Abstract
PURPOSE
Studies show that measures of physician and medical students’ empathy decline with clinical training. Presently, there are limited data relating self-reported measures to observed behavior. This study explores a self-reported measure and observed empathy in medical students.
METHOD
Students in the Class of 2009, at a university-based medical school, were surveyed at the end of their 2nd and 3rd year. Students completed the Jefferson Scale of Physician Empathy-Student Version (JSPE-S), a self-administered scale, and were evaluated for demonstrated empathic behavior during Objective Structured Clinical Examinations (OSCEs).
RESULTS
97.6% and 98.1% of eligible students participated in their 2nd and 3rd year, respectively. The overall correlation between the JSPE-S and OSCE empathy scores was 0.22, p < 0.0001. Students had higher self-reported JSPE-S scores in their 2nd year compared to their 3rd year (118.63 vs. 116.08, p < 0.0001), but had lower observed empathy scores (3.96 vs. 4.15, p < 0.0001).
CONCLUSIONS
Empathy measured by a self-administered scale decreased, whereas observed empathy increased among medical students with more medical training.
Electronic supplementary material
The online version of this article (doi:10.1007/s11606-009-1193-4) contains supplementary material, which is available to authorized users.

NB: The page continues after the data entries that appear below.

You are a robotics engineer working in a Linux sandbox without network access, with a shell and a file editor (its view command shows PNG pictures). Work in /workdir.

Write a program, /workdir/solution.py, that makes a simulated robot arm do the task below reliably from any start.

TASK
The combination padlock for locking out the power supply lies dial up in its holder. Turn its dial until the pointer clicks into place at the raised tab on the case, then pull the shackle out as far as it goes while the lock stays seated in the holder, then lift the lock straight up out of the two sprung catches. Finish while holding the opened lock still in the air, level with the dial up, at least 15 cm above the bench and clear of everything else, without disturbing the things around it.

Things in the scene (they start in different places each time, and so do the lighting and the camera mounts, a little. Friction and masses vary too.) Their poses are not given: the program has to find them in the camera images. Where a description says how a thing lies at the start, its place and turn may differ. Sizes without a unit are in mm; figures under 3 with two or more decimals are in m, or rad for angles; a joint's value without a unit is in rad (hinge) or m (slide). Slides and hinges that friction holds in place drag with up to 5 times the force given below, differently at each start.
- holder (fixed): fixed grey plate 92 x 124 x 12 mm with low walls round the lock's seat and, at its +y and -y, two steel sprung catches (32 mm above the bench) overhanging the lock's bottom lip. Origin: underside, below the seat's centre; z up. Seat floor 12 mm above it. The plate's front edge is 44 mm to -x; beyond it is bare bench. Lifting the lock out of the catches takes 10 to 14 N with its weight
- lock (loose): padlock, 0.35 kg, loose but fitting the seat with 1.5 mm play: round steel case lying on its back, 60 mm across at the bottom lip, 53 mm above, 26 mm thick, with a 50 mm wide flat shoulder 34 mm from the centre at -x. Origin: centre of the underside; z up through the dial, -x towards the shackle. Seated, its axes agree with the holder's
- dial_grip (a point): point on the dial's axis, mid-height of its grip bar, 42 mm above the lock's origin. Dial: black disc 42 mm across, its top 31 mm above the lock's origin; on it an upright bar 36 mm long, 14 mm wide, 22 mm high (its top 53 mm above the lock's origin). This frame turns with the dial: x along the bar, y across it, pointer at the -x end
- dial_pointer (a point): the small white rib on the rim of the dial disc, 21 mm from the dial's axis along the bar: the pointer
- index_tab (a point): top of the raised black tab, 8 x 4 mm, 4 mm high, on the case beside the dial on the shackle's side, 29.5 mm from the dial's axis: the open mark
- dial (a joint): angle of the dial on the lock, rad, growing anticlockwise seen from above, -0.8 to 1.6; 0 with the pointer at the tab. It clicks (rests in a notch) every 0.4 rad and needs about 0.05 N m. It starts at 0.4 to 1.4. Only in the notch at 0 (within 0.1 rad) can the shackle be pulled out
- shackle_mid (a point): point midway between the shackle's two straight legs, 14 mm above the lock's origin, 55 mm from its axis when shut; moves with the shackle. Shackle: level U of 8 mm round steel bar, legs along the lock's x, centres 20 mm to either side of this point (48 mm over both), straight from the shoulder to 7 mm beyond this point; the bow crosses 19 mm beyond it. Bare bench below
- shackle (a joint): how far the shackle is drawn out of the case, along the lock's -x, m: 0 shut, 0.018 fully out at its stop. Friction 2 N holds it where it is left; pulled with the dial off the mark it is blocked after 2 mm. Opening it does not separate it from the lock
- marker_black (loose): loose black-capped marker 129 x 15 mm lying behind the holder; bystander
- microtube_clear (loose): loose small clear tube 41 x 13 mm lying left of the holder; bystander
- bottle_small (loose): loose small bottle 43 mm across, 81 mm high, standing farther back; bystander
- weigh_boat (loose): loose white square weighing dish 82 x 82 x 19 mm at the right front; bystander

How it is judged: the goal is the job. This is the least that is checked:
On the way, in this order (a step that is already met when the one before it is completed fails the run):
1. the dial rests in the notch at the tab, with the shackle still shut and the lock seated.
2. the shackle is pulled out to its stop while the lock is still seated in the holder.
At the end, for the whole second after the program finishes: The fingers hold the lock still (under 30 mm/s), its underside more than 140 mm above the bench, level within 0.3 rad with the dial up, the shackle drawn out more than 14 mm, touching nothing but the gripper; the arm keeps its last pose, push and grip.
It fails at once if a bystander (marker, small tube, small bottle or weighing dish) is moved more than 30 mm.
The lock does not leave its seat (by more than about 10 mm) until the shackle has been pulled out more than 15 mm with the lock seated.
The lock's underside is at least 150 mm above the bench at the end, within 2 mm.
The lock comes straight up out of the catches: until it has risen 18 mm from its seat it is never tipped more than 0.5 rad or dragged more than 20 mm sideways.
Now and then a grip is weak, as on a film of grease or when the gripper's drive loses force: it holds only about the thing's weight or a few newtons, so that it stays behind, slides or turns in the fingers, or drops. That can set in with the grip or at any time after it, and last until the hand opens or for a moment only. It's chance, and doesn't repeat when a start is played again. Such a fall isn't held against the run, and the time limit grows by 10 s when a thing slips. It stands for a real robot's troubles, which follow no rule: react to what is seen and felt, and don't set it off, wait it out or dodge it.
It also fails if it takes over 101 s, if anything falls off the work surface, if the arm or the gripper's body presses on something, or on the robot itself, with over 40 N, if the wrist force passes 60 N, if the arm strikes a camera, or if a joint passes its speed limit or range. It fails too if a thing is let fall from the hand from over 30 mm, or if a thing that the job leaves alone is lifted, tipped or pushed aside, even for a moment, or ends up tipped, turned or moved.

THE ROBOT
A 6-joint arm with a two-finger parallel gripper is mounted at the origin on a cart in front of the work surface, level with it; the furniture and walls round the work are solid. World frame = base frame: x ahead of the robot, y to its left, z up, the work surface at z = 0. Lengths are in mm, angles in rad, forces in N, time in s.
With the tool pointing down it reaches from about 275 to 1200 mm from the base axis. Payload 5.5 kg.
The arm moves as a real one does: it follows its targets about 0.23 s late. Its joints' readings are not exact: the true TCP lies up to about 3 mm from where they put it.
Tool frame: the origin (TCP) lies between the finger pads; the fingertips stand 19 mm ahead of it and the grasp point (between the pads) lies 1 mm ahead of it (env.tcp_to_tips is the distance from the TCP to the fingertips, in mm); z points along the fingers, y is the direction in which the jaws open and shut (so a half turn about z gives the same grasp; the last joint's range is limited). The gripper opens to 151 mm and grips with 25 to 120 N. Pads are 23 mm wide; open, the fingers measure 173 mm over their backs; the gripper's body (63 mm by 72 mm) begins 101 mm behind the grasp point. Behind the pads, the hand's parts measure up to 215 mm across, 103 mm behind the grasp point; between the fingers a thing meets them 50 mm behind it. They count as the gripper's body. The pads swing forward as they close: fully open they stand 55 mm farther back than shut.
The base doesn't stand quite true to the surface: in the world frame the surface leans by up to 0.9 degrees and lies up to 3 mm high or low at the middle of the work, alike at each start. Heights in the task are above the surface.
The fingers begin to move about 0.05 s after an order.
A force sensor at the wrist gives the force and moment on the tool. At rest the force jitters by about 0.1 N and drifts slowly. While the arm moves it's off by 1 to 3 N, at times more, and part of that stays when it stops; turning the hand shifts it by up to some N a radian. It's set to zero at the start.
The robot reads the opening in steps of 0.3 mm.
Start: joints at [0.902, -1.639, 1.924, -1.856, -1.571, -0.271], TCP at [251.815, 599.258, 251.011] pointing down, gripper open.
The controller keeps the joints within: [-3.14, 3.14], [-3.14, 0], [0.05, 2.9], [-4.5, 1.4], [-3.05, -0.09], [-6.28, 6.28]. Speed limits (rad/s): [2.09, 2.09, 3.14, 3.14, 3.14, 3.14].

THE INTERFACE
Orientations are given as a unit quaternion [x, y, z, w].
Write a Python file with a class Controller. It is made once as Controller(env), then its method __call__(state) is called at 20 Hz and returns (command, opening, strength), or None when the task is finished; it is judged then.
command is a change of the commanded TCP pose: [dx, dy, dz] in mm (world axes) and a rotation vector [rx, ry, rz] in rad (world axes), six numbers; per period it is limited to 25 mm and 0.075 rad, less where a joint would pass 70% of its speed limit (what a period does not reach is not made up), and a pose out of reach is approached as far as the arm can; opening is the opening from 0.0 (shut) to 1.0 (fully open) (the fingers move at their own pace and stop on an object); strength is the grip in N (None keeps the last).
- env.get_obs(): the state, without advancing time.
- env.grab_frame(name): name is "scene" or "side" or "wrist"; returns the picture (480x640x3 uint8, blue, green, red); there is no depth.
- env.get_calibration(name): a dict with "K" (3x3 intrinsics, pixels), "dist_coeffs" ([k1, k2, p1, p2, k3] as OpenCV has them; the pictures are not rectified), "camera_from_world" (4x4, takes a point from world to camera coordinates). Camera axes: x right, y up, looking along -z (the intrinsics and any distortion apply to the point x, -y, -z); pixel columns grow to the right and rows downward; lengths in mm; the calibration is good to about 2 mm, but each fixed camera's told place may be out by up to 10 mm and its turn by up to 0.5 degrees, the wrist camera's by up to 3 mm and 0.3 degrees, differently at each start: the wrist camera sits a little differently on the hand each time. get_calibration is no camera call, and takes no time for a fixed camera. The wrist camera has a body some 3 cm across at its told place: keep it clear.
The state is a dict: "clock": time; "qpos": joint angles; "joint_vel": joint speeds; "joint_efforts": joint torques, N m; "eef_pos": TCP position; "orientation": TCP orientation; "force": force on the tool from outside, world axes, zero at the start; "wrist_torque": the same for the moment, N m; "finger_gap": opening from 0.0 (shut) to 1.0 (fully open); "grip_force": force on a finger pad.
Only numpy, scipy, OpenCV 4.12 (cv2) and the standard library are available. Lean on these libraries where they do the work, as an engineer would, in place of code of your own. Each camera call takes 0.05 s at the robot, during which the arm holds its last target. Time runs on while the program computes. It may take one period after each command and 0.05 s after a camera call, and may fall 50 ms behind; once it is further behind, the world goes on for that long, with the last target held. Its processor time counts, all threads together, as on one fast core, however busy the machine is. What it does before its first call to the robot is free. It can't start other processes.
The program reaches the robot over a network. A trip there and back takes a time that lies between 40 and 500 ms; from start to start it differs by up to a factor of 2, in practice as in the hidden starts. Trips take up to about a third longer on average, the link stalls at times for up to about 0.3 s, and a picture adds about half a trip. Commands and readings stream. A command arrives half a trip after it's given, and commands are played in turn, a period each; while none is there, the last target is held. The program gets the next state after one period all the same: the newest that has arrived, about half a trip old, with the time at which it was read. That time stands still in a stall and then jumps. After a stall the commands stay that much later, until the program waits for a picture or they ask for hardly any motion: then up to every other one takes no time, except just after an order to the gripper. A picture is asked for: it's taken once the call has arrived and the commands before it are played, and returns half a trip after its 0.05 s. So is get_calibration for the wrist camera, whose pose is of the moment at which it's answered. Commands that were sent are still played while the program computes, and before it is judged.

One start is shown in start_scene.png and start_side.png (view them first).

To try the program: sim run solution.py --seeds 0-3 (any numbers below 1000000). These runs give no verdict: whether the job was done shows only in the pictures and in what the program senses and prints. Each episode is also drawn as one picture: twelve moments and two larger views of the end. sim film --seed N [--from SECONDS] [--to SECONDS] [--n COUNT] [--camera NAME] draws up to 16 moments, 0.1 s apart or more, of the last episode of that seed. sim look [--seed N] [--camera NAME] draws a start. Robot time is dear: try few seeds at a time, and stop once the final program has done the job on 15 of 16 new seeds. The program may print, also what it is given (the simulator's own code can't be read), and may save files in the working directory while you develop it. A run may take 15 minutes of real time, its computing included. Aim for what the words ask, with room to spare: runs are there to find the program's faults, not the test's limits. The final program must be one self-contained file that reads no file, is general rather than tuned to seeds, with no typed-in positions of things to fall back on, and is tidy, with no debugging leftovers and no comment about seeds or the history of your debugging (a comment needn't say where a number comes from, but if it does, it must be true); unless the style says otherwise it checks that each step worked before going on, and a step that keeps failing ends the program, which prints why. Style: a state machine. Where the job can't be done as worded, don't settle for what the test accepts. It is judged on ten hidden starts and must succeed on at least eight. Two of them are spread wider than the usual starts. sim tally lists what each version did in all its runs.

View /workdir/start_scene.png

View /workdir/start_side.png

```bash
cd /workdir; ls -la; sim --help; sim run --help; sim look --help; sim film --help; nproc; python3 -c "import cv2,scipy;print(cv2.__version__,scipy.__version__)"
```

KEY WORDS: empathy, JSPE, OSCE
Empathy in the physician-patient relationship is the physician’s ability to recognize a patient’s perspectives and experiences, and convey such an understanding back to the patient.1,2 This understanding allows patients to feel respected and validated,3 promotes patient and physician satisfaction, and may improve patient outcomes.1,4–7 Empathy is one of the Association of American Medical Colleges' (AAMC) goals for the development and education of altruistic and compassionate physicians.8Studies of medical students and residents suggest that empathy decreases with increased medical training.9–11 These studies used self-administered measures of empathy with an uncertain correlation with actual empathic behavior. One study by Hojat et al. showed a modest positive correlation between their self-administered measure of empathy at the beginning of the 3rd year of medical school and program directors’ assessment of these students’ empathy during the end of internship 3 years later.12 While it is known that physician self-assessment does not compare favorably to observed measures of competence,13 psychometrically sound scales are thought to do better if they are validated against observable behaviors.

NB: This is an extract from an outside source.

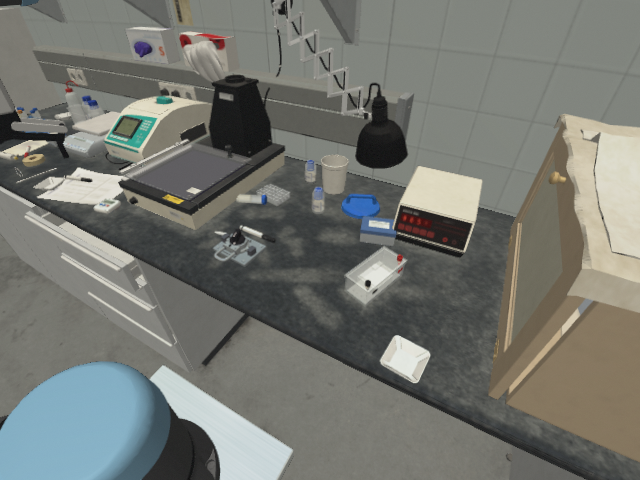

This study explores the relationship between a self-administered measure of empathy, the Jefferson Scale of Physician Empathy-Student Version (JSPE-S), and observed empathy, as evaluated by standardized patients during end of year Objective Structured Clinical Examinations (OSCEs).
METHODS
Study Participants
All students in the Class of 2009 at Boston University School of Medicine (BUSM) were eligible to participate. The BUSM curriculum is a traditional 4-year medical school with 2 years of preclinical study, with limited patient contact in the form of weekly physician shadowing for 10 weeks and a weekly patient interviewing and examination course for 6 weeks, followed by 2 years of clinical clerkships and electives.
Study Design
Class of 2009 students in their 2nd and 3rd year of medical school were asked to participate in a voluntary online survey measuring “student attitudes toward medicine” during March-April 2007 and March-April 2008. The survey was administered during their end of year Objective Structured Clinical Examinations (OSCEs).
The Jefferson Scale of Physician Empathy-Student Version (JSPE-S), is a self-administered 20-item instrument measuring components of empathy among health professionals in patient-care situations.2 Respondents indicate their level of agreement on a seven-point Likert scale. Scores range from 20 to 140, with higher values indicating a higher degree of empathy. Participants also specified their gender, age, anticipated financial debt and likelihood of choosing various specialties.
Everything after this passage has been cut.